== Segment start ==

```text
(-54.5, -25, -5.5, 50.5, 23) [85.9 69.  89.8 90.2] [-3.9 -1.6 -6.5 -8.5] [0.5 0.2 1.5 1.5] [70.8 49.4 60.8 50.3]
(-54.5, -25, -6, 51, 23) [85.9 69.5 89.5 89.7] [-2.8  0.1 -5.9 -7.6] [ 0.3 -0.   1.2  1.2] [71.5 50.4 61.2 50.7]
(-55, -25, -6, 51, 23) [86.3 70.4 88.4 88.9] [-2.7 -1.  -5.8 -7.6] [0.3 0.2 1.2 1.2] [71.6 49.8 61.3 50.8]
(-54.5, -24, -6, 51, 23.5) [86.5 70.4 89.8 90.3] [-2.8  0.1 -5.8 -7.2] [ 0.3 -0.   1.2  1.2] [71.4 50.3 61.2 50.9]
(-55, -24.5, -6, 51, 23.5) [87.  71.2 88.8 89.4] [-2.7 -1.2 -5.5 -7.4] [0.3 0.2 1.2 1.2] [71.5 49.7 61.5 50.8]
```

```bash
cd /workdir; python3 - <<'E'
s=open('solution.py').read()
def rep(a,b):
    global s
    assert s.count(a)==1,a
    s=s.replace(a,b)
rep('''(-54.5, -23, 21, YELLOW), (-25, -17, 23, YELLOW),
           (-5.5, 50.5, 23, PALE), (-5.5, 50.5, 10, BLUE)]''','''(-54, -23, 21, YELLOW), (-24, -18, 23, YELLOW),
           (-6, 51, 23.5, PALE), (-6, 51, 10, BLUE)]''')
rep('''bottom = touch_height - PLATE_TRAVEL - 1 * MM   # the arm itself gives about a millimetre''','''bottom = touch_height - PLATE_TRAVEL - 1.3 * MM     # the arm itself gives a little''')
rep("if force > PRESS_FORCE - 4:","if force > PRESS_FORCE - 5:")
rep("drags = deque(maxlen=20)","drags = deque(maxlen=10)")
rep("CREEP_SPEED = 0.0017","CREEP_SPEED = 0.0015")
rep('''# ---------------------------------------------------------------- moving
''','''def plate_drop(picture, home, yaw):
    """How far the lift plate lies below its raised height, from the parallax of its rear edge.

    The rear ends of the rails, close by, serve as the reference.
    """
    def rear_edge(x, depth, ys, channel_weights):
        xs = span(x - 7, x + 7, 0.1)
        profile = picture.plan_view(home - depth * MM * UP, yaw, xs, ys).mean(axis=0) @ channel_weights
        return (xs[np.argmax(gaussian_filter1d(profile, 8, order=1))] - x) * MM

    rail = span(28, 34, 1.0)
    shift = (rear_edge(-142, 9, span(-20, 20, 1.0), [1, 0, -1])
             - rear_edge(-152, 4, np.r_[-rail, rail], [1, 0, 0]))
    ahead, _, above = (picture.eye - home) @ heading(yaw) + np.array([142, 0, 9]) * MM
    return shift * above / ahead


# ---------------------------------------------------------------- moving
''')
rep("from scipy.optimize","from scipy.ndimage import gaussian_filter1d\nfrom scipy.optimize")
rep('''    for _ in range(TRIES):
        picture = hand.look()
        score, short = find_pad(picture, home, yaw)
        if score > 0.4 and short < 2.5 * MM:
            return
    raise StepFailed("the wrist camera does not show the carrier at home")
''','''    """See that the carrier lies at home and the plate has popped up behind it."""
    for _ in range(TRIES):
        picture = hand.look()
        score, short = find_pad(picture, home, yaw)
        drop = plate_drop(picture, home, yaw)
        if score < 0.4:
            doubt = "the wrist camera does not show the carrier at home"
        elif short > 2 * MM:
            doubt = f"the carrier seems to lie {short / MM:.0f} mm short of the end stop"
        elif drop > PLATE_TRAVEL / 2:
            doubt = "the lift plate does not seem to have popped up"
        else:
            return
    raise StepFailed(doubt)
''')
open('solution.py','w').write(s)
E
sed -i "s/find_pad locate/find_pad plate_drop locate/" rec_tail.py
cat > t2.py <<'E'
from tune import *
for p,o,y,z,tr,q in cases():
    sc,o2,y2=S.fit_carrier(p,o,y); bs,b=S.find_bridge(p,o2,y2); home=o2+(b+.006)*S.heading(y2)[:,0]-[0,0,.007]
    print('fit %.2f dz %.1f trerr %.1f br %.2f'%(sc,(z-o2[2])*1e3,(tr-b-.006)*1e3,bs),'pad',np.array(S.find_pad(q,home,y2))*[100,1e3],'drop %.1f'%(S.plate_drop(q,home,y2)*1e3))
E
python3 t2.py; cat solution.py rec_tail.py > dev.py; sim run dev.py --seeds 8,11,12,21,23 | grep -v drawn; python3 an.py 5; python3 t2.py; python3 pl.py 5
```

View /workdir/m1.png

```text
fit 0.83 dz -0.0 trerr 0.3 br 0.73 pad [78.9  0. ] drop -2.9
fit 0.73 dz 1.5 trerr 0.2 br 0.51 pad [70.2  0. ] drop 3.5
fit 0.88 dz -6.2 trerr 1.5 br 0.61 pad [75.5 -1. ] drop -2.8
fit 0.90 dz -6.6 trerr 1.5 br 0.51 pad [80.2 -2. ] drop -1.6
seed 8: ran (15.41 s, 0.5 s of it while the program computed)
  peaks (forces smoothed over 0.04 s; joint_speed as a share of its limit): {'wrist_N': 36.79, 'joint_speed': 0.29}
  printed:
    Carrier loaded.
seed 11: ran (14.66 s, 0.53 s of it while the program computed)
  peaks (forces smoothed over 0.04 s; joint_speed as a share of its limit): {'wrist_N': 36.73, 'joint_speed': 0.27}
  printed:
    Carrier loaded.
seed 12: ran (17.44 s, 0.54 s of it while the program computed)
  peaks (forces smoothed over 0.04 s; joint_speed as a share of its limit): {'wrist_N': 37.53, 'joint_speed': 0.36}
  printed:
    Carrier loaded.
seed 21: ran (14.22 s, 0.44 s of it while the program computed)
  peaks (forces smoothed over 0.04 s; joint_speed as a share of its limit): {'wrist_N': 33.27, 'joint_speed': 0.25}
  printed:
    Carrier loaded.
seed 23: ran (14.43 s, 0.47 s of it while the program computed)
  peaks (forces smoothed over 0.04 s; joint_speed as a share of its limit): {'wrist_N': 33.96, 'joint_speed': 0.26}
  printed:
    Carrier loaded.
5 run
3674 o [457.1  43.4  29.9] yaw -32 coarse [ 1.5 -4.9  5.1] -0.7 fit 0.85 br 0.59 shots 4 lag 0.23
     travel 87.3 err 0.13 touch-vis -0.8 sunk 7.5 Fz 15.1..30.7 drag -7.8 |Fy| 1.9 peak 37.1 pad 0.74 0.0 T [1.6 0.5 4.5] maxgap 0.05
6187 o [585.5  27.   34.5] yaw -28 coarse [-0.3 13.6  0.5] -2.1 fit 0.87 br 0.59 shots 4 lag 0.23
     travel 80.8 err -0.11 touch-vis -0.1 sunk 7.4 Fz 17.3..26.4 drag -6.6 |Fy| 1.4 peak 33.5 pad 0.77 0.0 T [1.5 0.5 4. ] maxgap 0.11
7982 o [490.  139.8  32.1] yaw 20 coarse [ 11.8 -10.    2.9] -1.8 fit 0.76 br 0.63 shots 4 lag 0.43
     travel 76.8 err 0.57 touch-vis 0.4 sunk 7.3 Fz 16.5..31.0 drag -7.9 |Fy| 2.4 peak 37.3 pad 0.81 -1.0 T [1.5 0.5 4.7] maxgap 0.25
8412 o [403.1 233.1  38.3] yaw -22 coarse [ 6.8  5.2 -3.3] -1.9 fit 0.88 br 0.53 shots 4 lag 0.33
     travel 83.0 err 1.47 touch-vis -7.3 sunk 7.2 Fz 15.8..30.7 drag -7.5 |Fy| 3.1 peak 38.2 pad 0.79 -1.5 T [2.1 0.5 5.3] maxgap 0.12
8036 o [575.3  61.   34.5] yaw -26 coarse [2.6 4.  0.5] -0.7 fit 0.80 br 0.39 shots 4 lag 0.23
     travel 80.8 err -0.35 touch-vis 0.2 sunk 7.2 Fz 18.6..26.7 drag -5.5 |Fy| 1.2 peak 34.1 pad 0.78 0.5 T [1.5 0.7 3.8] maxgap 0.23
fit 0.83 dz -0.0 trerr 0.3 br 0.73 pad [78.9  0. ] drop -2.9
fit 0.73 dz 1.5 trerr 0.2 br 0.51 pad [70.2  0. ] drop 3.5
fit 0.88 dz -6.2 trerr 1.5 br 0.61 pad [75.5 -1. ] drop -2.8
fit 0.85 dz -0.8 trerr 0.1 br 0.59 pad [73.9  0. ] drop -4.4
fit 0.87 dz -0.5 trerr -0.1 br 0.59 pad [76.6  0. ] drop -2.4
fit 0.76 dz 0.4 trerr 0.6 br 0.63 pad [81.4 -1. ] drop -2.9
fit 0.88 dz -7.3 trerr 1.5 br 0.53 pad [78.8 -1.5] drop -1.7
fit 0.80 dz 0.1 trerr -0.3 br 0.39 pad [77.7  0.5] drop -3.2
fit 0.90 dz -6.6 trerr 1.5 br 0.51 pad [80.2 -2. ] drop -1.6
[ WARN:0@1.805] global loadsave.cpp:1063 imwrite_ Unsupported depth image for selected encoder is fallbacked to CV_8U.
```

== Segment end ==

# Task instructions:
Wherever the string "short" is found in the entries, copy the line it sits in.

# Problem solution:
        score, short = find_pad(picture, home, yaw)
        if score > 0.4 and short < 2.5 * MM:
        score, short = find_pad(picture, home, yaw)
        elif short > 2 * MM:
            doubt = f"the carrier seems to lie {short / MM:.0f} mm short of the end stop"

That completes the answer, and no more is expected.